A corrida pelos rubis de Namanhumbir levou ao fluxo de mineiros artesanais pobres, compradores não licenciados, contrabandistas, pessoas de idade mediana, de conduta duvidosa e gangs de ladrões, todos a tentarem tirar a sua parte do rico solo vermelho de Montepuez muitas vezes servido-se da violência para conseguirem as preciosas pedras coloridas. Porém, pior do que eles, tem actuado agentes da Polícia da República de Moçambique(PRM) ao serviço da Montepuez Ruby Mining, Limitada. "O meu filho António Gerónimo foi morto a tiro pelos homens da Força de Intervenção Rápida”, um residente da Região, mais arrepiante é o relato de um garimpeiro que viu o seu primo ser enterrado vivo por uma bulldozer da empresa que tem a concessão mineira dos ricos jazigos de pedras preciosas.
O Governo de Moçambique e a Montepuez Ruby Mining (MRM) têm interesses comuns nos jazigos existentes em Namanhumbir: reduzir a mineração não licenciada e o contrabando de pedras preciosas. Para o Executivo significa proteger as receitas fiscais e ganhos em divisas enquanto para a empresa privada significa a salvaguarda de potenciais lucros.
Embora o jornalista tenha observado que os agentes das diferentes unidades policiais estão são acomodados e alimentados na propriedade da MRM, ao lado das outras forças de segurança privadas, a empresa afirma que “as forças governamentais estão presentes na concessão com mandato específico de salvaguardar um bem nacional de Moçambique”, esclareceu por escrito a empresa Gemsfields, accionista maioritário da concessão, a quem foram remetidos os pedidos de esclarecimento.
Geralmente quando estas forças que garantem a segurança da concessão da Montepuez Ruby Mining deparam-se com os garimpeiros ilegais retiram-nos compulsivamente muitas vezes com recurso a violência física e uso de armas de fogo.
"O meu filho António Gerónimo foi morto a tiro pelos homens da Força de Intervenção Rápida (FIR, actualmente designada Unidade de Intervenção Rápida) em Ncoloto, Namanhumbir”, relatou Gerónimo Potia fazendo referencia a área mineira dentro da concessão da MRM na província de Cabo Delgado.

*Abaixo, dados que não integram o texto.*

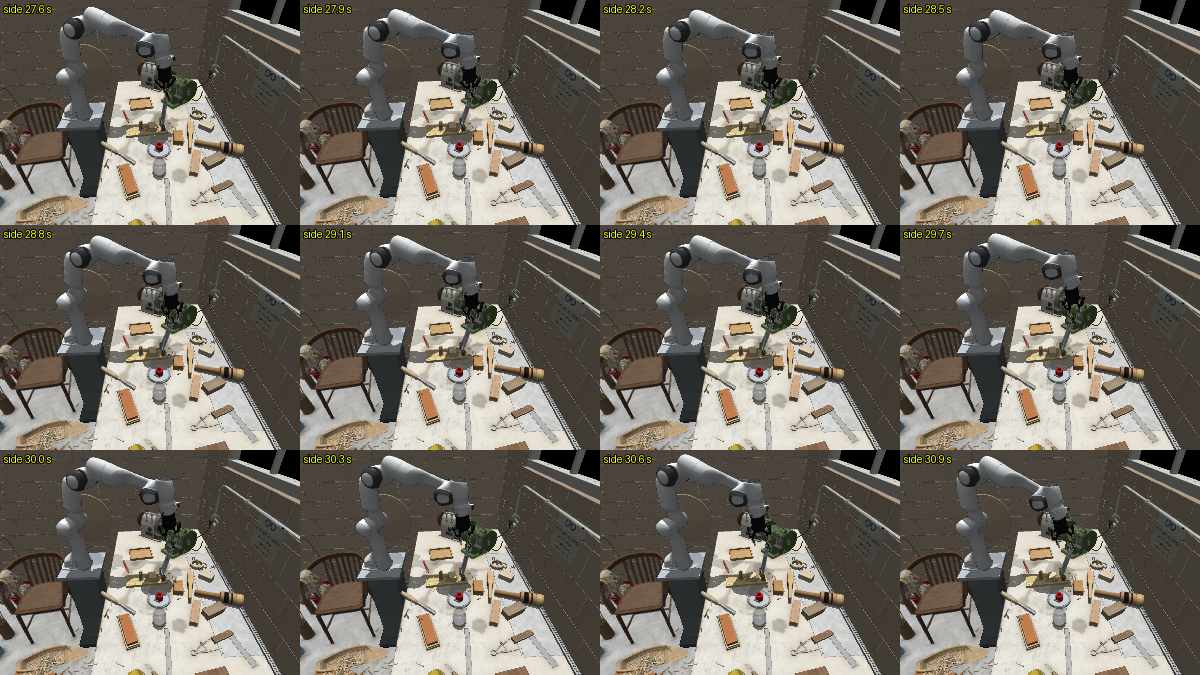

Segundo Gerónimo após o baleamento do seu filho ninguém da MRM ou da polícia se dignou a ajuda-lo. Foi um grupo de cidadãos estrangeiros, na Região também a procura de pedras preciosas, que criaram as condições financeiras para o transporte e assistência médica da vítima. "Ele morreu a caminho do hospital rural”, desabafou Gerónimo Potia adicionando que acabou por amarrar o corpo do filho a uma mota para o levar para casa onde se realizaram as cerimónias fúnebres.

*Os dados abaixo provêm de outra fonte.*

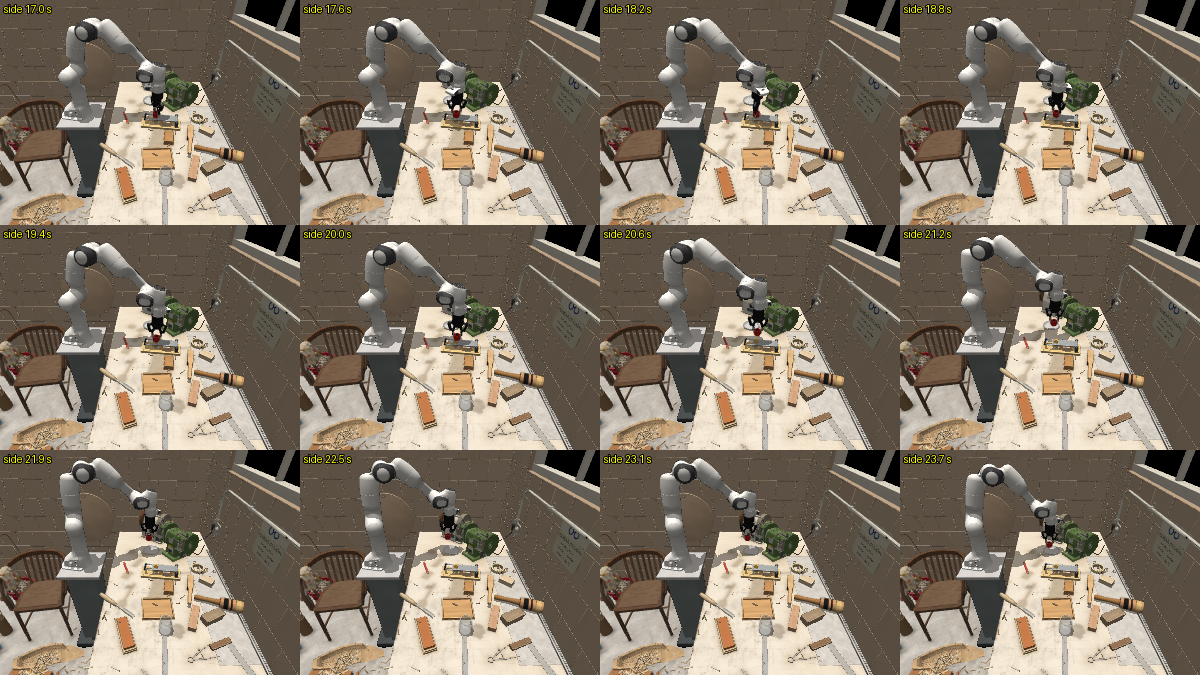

Manuel Artur, outro garimpeiro de 18 anos de idade teve um destino idêntico. De acordo com o seu pai, Artur Pacore, alguns dos colegas do seu filho viram um agente da PRM a disparar sobre o abdómen de Manuel, “(...) ele arrastou-se a uma distância de 100 metros mas não sobreviveu. Morreu a caminho do hospital de Namanhumbir”, revelou.
“Quando os homens da FIR chegaram eu estava num buraco. Eles disseram-nos para sair da cova. Levei cerca de cinco minutos e quando eu saí, um agente da FIR disparou a queima-roupa um tiro no meu pé e foi embora. Alguns Somalianos e Tanzanianos ajudaram-me ", contou Jorge Mamudo, garimpeiro precisando que o crime aconteceu em Ncoloto, dentro da área da concessão da MRM, no dia 7 de Julho de 2014.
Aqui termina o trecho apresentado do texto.